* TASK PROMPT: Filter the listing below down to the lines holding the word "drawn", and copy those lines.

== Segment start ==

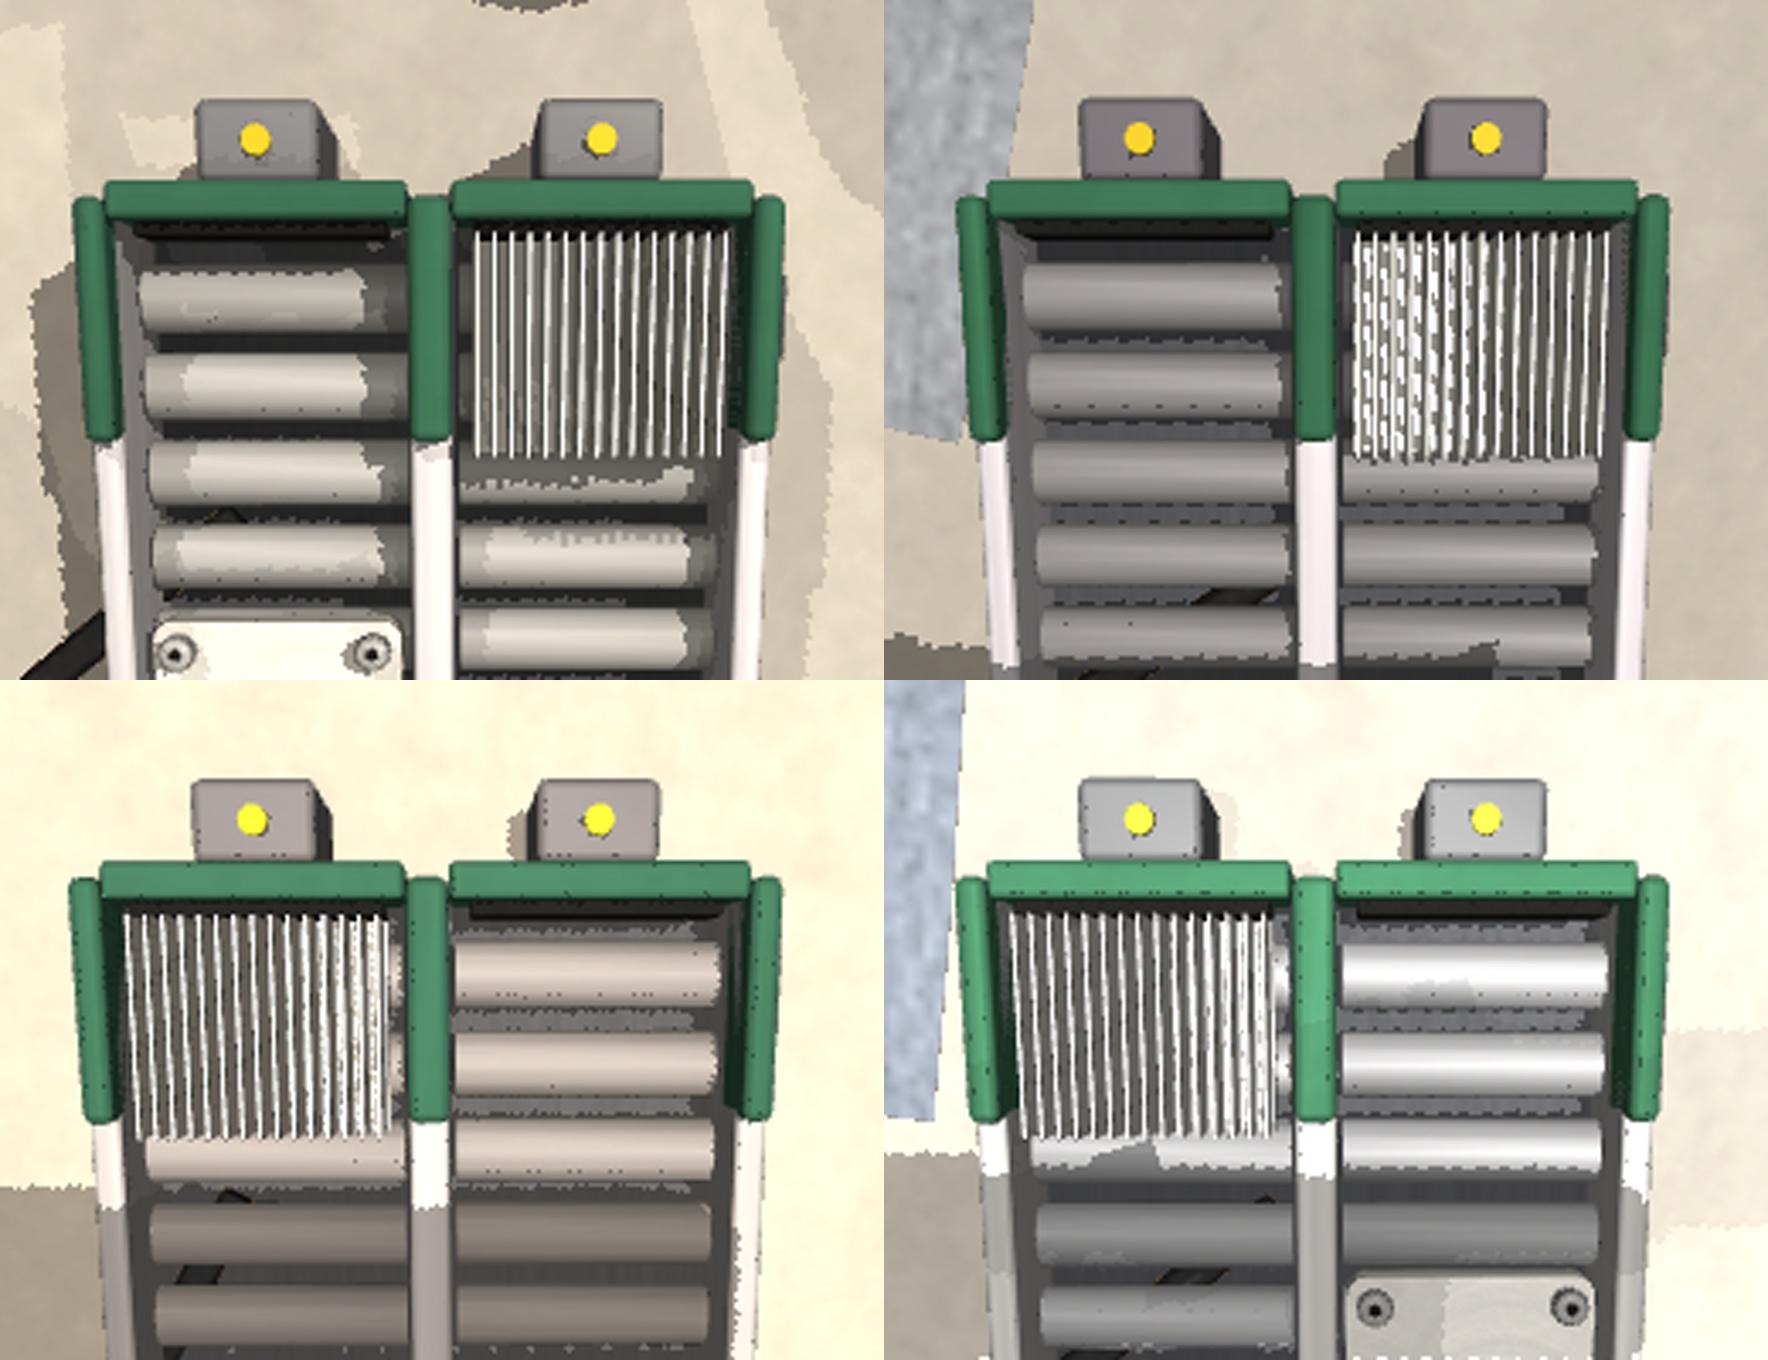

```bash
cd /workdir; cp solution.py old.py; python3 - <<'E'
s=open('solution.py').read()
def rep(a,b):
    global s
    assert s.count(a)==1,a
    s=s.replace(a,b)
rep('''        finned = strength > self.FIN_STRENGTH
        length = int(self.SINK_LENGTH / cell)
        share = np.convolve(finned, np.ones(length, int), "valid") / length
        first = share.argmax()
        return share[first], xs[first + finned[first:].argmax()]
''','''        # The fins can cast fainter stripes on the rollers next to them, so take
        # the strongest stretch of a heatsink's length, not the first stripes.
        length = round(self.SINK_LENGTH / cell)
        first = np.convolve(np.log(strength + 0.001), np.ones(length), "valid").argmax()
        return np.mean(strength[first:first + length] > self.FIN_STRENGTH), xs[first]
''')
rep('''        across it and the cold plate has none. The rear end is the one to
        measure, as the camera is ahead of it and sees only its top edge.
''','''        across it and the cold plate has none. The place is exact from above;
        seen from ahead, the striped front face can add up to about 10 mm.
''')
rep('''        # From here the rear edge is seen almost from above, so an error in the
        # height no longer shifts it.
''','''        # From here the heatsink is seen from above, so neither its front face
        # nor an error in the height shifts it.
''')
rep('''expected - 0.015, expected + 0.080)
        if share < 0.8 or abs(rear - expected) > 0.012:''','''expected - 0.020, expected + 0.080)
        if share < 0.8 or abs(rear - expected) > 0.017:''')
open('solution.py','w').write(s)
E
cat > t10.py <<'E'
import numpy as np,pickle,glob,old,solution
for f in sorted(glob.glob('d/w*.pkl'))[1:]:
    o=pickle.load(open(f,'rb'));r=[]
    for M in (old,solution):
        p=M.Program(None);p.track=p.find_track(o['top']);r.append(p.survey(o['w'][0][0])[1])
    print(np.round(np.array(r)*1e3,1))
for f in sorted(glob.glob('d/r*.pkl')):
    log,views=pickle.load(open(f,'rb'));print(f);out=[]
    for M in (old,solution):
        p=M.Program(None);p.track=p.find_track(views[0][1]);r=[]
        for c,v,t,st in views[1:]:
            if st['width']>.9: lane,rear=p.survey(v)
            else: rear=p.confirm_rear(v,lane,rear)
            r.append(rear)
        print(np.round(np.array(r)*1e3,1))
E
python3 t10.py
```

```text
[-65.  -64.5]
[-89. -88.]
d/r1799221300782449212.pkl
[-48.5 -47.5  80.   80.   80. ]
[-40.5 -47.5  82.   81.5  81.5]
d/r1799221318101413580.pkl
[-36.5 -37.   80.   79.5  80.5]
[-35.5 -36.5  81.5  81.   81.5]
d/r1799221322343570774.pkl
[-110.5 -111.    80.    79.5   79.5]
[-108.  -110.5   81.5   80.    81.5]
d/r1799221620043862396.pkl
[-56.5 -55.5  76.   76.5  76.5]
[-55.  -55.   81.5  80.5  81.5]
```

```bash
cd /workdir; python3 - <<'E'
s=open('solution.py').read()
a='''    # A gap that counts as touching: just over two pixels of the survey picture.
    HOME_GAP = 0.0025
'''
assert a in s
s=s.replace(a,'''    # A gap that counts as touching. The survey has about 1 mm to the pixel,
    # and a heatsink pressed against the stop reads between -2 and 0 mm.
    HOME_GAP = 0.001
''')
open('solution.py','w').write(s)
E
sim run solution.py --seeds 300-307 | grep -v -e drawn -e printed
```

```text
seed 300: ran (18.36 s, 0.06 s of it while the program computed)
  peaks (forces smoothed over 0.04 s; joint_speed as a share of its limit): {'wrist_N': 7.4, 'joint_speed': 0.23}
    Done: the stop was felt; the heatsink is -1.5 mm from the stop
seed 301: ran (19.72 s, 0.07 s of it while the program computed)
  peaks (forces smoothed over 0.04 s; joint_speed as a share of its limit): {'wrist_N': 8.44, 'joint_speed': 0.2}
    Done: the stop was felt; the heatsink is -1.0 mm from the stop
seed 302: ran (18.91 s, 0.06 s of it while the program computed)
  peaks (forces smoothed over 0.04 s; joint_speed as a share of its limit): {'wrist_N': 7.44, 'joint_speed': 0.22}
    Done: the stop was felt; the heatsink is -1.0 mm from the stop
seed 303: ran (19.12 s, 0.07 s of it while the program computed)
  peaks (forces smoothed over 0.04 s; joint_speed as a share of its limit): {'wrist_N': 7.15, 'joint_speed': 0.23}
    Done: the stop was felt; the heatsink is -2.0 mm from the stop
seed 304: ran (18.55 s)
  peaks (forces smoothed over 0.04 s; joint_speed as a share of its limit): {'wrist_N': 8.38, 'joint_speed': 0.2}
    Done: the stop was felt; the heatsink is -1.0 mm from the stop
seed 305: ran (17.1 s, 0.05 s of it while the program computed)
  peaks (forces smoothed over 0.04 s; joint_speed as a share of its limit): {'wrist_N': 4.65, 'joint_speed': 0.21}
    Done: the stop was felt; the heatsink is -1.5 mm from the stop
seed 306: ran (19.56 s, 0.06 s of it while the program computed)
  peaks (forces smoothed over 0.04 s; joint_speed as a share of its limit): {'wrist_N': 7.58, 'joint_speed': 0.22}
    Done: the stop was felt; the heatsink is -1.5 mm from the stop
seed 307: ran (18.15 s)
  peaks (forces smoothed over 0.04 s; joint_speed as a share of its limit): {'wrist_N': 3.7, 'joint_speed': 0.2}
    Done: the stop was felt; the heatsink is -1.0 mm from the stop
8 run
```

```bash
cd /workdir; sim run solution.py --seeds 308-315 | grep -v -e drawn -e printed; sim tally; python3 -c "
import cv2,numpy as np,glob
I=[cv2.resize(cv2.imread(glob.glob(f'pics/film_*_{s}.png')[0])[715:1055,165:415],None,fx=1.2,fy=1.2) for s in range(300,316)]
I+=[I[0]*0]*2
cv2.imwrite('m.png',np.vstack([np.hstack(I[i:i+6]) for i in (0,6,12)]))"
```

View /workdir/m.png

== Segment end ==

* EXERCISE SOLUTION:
sim run solution.py --seeds 300-307 | grep -v -e drawn -e printed
cd /workdir; sim run solution.py --seeds 308-315 | grep -v -e drawn -e printed; sim tally; python3 -c "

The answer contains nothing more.